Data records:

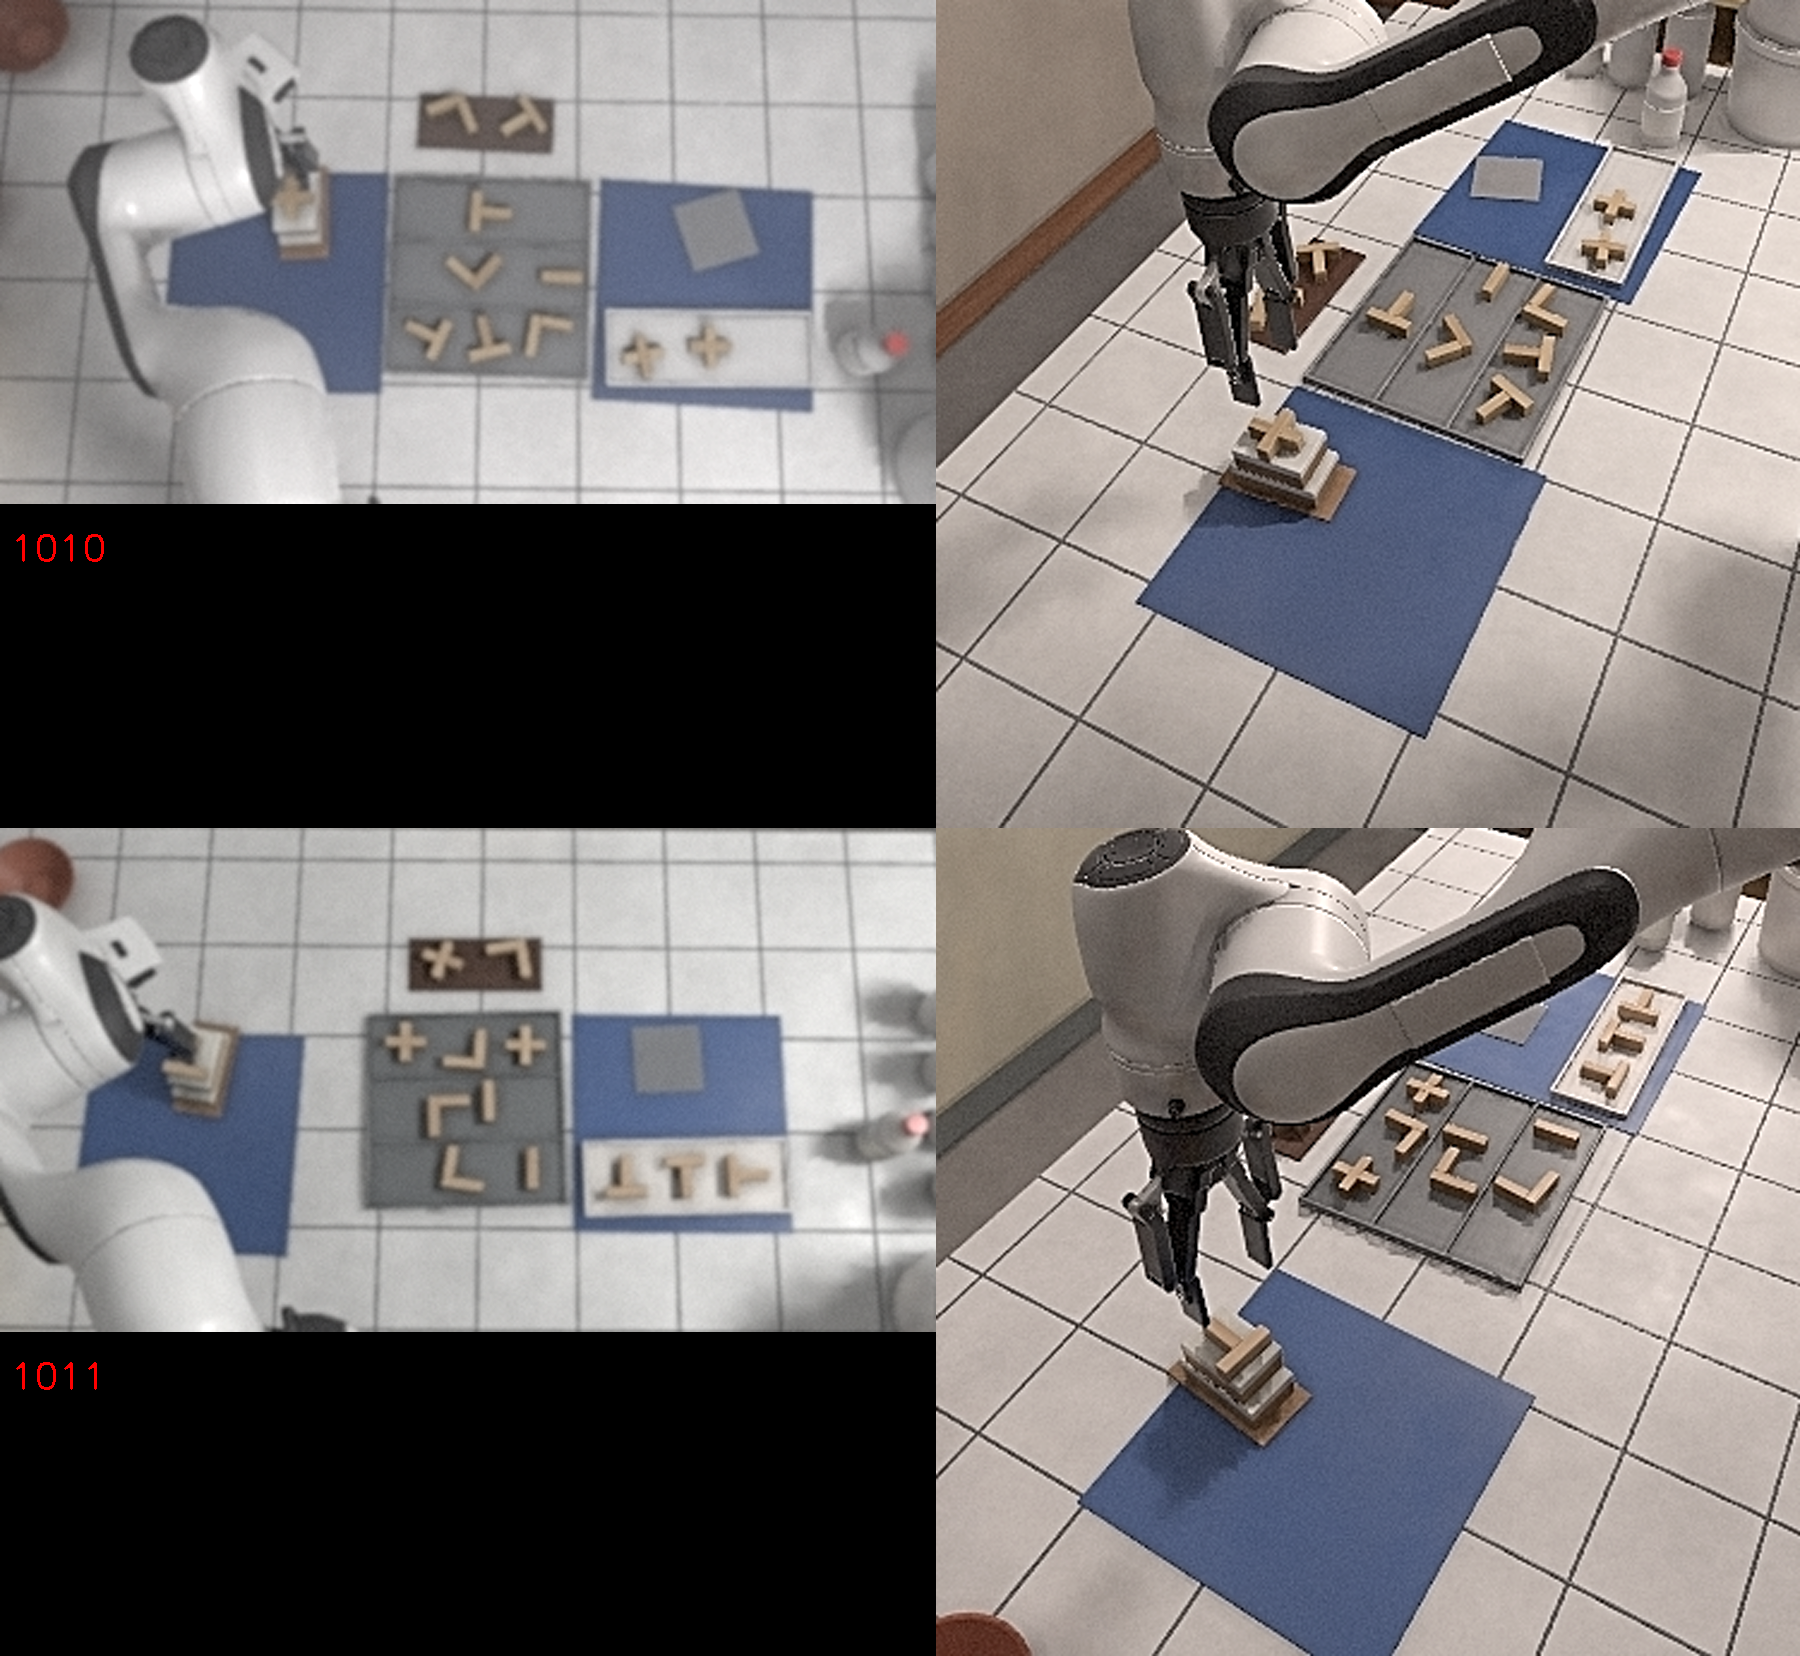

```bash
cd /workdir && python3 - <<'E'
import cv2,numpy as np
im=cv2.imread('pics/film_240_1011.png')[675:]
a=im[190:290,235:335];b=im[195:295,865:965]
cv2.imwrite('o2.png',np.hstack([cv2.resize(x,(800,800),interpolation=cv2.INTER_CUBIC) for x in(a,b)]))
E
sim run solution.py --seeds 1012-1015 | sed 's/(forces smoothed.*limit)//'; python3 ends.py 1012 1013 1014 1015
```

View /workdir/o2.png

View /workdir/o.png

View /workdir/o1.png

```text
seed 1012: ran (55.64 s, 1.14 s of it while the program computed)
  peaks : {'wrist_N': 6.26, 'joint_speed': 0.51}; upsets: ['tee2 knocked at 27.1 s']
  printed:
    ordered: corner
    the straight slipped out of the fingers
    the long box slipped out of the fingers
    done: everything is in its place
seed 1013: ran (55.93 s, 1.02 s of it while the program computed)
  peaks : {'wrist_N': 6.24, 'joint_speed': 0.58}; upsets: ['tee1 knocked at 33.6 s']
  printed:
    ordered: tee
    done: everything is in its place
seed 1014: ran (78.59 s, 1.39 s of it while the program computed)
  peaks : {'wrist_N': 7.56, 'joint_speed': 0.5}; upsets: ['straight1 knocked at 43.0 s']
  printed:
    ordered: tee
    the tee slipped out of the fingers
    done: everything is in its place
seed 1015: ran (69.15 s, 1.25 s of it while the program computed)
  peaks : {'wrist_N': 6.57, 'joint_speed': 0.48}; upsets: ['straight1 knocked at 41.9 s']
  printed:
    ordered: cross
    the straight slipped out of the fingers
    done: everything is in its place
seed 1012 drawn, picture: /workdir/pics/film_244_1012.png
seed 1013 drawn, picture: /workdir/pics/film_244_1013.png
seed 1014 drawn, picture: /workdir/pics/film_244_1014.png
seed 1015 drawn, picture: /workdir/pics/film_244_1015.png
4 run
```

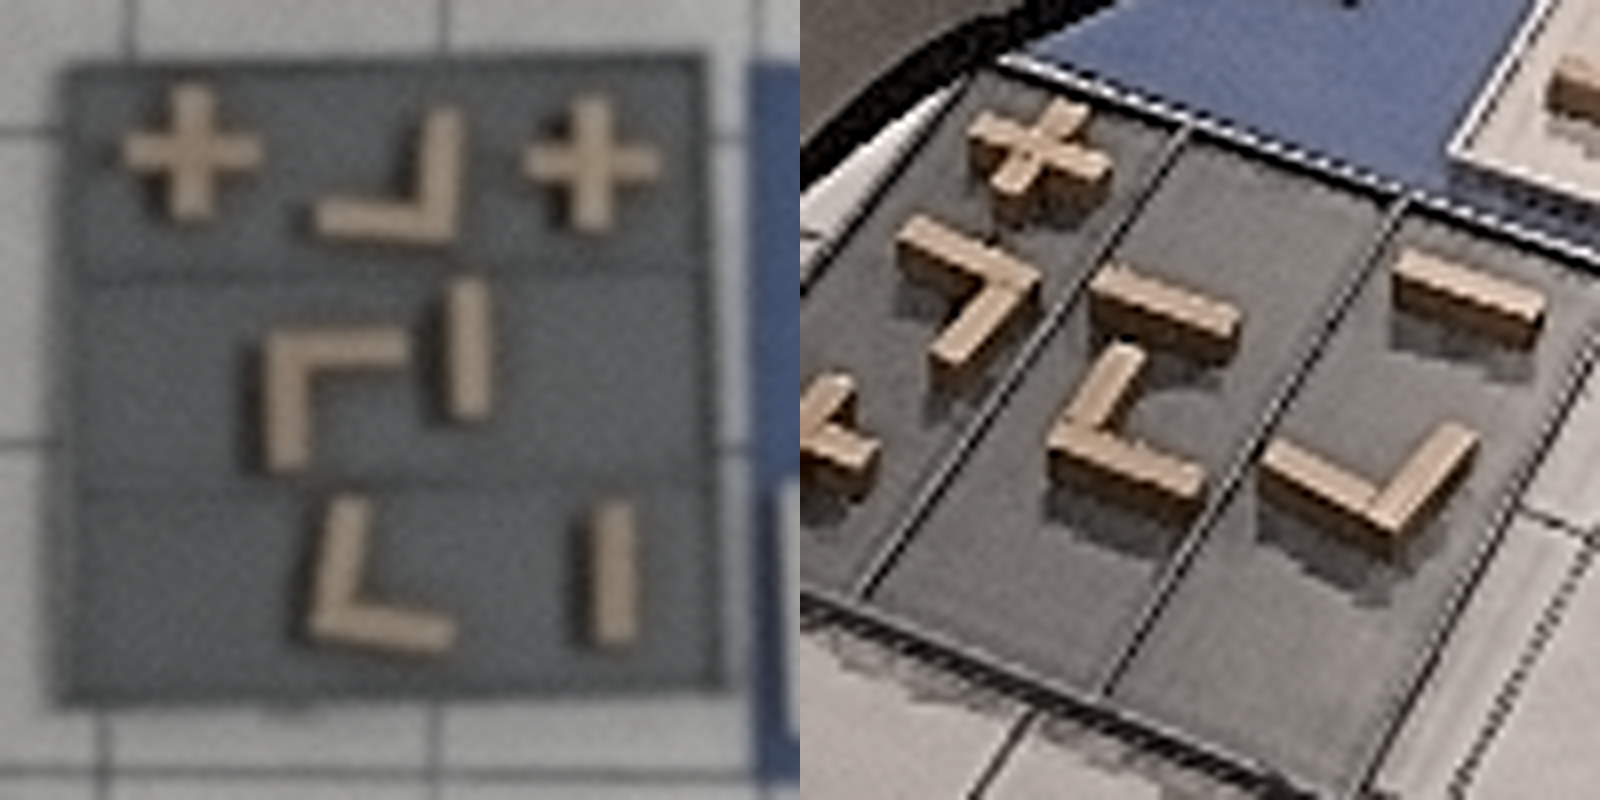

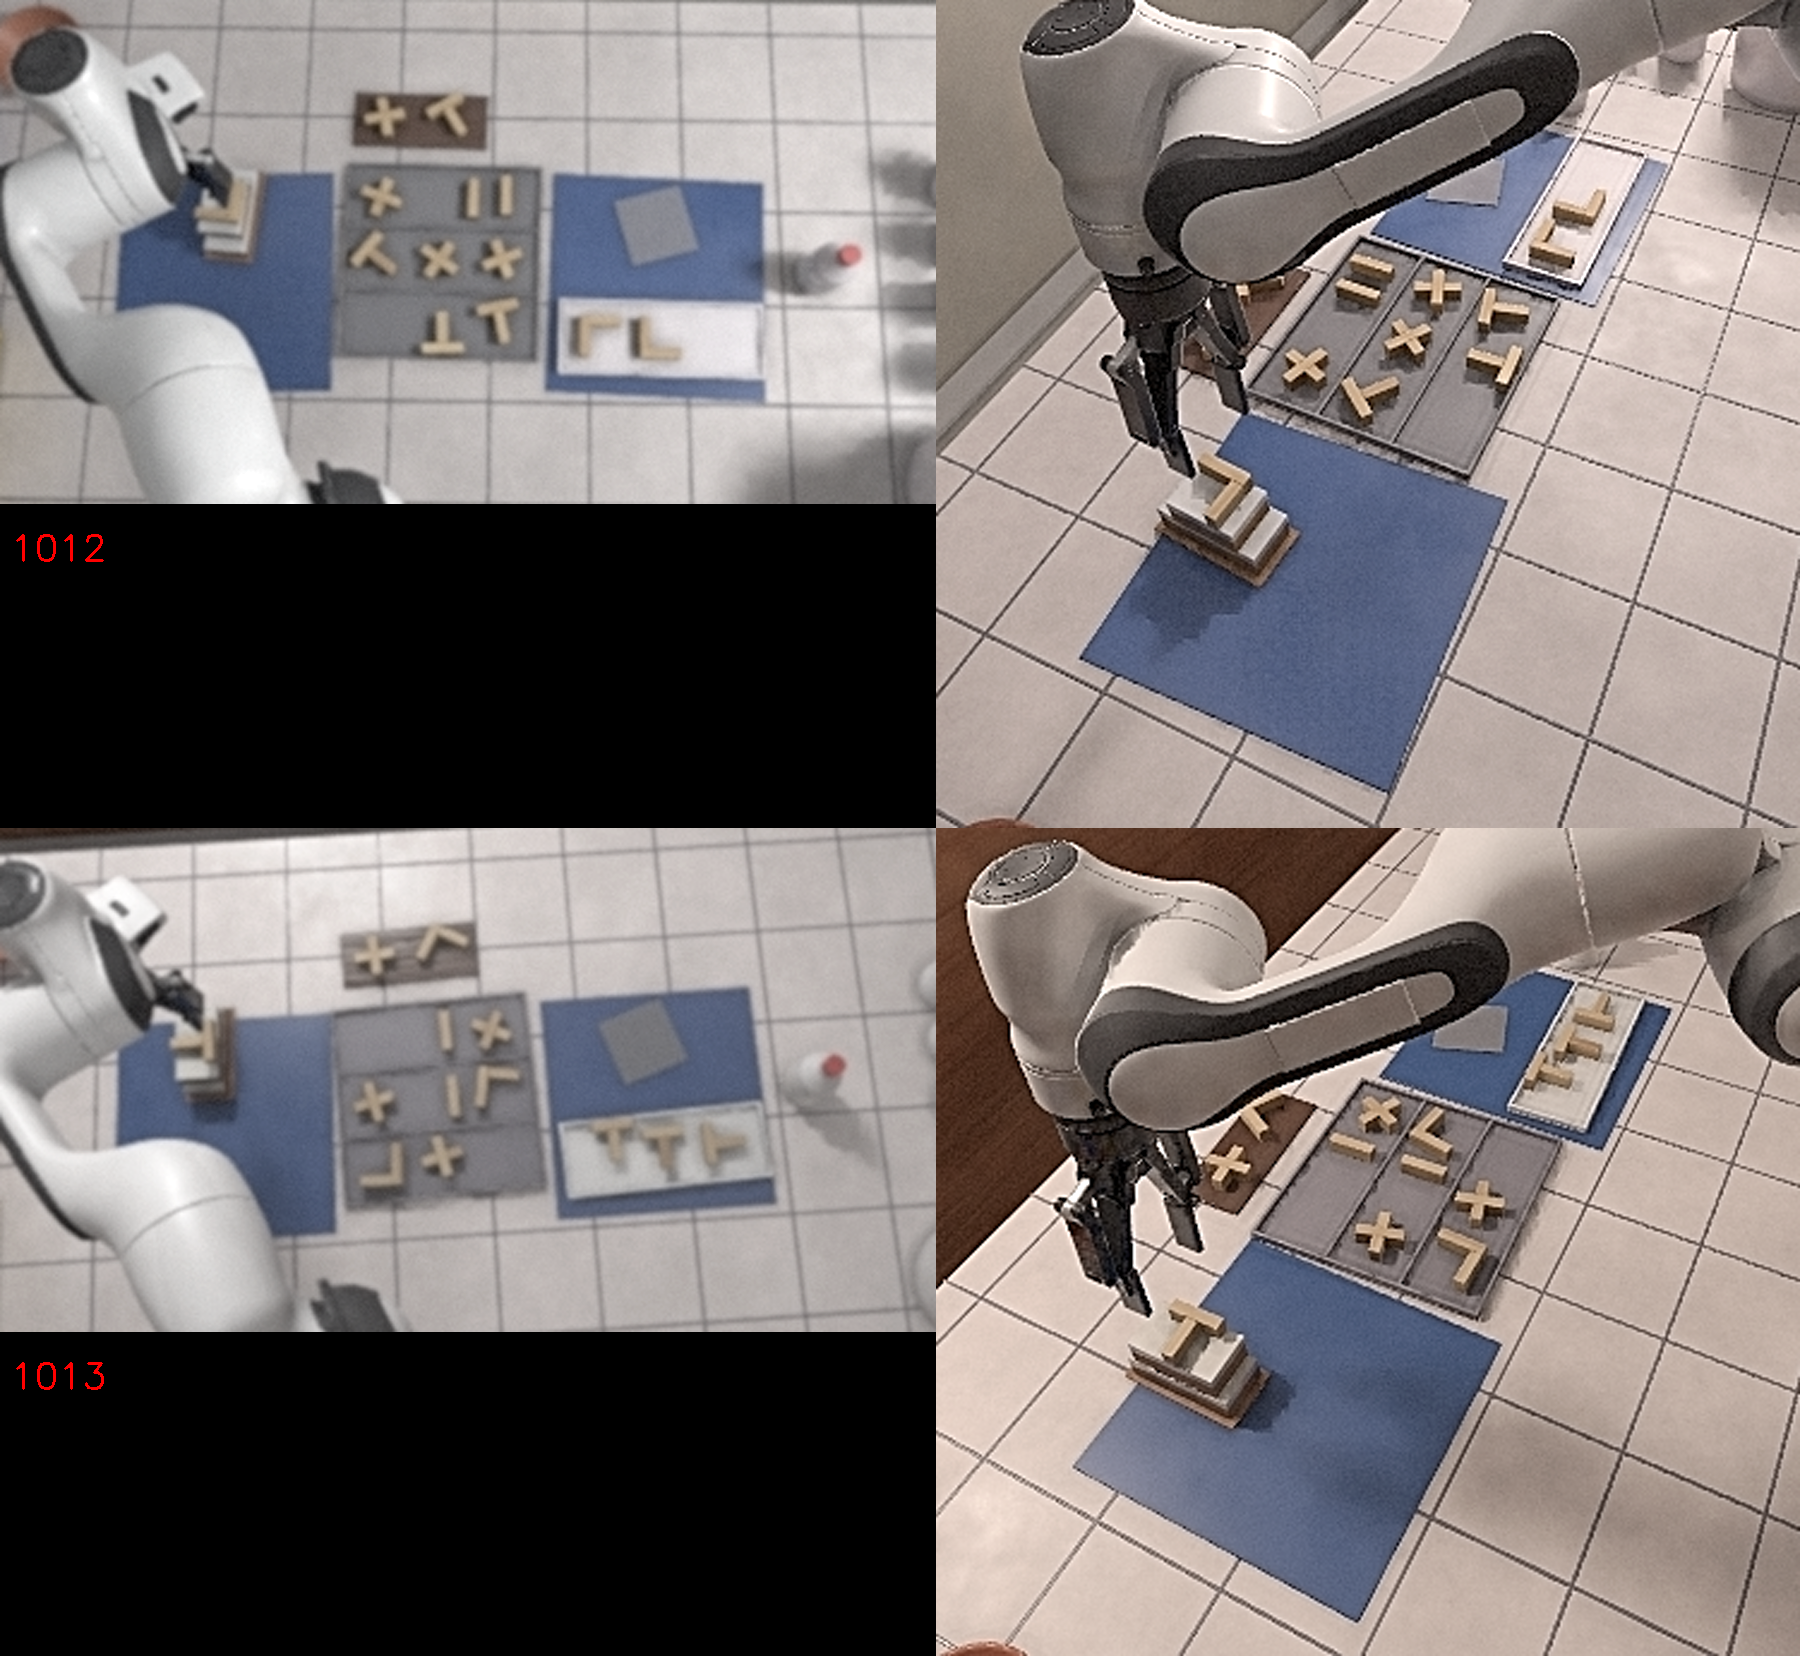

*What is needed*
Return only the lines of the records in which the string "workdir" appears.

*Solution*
cd /workdir && python3 - <<'E'
View /workdir/o2.png
View /workdir/o.png
View /workdir/o1.png
seed 1012 drawn, picture: /workdir/pics/film_244_1012.png
seed 1013 drawn, picture: /workdir/pics/film_244_1013.png
seed 1014 drawn, picture: /workdir/pics/film_244_1014.png
seed 1015 drawn, picture: /workdir/pics/film_244_1015.png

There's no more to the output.